Urodynamics is the study of the function and dysfunction of the lower urinary tract. Urodynamic investigations are most commonly used to aid in the diagnosis and treatment of urinary incontinence. Urinary incontinence (UI) is a loss of urine control, ranging from leakage to severe wetting. UI is often a symptom of urinary tract infections, but it is also common in women during pregnancy or after menopause, when pelvic muscles are weakened. Stress incontinence is the most common type, where urine leaks during common activities, including exercise, when lifting heavy objects, or even while coughing, sneezing, or laughing. Overflow incontinence occurs when the bladder is filled to capacity. UI can also accompany other conditions, including diabetes and Parkinson’s disease. Symptoms include the inability to urinate, painful urination (without a known bladder infection), weakening of urinary stream, increased rate of urination (without a known bladder infection), sudden urge to urinate often without being able to make it to a restroom in time, and urine leakage.
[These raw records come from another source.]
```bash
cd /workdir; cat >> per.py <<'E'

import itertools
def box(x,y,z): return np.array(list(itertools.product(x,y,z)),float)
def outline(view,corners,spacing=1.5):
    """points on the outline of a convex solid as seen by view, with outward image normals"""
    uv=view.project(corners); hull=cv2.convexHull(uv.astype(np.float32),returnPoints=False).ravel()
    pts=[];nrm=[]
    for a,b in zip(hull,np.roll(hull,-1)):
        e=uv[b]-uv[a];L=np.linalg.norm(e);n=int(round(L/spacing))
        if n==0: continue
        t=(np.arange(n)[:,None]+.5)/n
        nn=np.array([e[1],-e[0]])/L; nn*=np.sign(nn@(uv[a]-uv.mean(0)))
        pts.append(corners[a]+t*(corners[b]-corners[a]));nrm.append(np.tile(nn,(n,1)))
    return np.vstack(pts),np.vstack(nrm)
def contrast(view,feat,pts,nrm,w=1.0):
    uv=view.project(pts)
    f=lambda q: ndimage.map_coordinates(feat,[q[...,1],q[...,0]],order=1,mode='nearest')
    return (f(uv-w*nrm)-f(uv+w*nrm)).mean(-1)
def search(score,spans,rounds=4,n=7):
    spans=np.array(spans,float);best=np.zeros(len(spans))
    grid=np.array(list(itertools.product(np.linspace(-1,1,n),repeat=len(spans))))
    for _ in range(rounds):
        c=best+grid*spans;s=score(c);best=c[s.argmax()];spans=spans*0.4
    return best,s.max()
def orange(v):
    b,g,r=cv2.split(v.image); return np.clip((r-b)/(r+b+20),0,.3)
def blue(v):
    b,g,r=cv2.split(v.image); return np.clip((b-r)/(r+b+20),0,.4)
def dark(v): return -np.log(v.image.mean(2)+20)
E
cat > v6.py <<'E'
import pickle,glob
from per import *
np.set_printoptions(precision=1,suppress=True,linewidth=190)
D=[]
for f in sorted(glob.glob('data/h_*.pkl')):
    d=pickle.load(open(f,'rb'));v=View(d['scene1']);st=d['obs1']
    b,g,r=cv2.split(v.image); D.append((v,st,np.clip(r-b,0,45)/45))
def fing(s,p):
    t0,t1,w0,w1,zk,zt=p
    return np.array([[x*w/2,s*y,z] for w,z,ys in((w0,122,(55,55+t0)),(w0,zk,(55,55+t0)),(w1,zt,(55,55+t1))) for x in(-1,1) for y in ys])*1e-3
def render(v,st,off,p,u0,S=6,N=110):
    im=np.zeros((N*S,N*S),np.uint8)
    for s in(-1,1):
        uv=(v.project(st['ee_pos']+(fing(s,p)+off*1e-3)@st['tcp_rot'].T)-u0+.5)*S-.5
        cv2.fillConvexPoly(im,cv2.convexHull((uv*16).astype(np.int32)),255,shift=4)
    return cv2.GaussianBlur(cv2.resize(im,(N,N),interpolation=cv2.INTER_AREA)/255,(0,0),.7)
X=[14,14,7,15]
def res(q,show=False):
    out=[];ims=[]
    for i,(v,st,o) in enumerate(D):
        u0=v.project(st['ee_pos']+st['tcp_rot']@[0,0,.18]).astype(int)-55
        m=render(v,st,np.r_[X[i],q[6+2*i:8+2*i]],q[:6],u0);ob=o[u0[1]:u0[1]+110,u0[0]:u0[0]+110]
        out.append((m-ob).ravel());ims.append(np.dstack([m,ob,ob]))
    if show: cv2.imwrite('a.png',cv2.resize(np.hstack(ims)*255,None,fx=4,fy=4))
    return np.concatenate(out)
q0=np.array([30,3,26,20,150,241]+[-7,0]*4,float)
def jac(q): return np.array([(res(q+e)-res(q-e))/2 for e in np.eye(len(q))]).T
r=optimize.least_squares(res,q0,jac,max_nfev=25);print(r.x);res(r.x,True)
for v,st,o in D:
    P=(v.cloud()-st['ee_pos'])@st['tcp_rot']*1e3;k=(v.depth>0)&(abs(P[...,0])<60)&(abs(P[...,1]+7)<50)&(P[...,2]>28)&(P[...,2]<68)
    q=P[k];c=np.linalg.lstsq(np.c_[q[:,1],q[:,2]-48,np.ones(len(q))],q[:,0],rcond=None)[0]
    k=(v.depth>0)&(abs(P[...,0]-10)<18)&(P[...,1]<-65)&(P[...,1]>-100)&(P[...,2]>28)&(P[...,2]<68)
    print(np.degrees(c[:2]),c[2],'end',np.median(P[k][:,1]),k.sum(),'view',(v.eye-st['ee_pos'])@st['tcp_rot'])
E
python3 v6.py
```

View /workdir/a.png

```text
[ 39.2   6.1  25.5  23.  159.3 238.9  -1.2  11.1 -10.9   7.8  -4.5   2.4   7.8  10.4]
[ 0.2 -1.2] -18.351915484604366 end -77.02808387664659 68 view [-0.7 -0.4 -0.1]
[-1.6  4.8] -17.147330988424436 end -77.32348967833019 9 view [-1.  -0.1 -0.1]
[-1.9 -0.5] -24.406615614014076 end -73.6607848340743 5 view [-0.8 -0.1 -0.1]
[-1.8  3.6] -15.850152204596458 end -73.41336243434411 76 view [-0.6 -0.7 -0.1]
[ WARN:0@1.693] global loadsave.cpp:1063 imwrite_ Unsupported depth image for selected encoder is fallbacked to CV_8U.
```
During the exam, your bladder is filled and then emptied while pressure readings are taken from the bladder and the abdomen. The idea is to replicate your symptoms, then examine them and determine their cause. If urine leaks with no change in pressure in the bladder muscle, stress urinary incontinence (SUI) is diagnosed. If involuntary bladder muscle activity causes an increase of pressure in the bladder and leads to leaking, urge urinary incontinence (UUI) is diagnosed. If urine leaks without bladder contractions (SUI) and with bladder contractions (UUI), mixed incontinence is diagnosed.
Management of incontinence varies according to diagnosis, but may include behavioral therapies, pelvic muscle rehabilitation (Kegel exercises, biofeedback, vaginal weight training, pelvic floor electrical stimulation), medication, surgery (for structural problems), or diet modifications.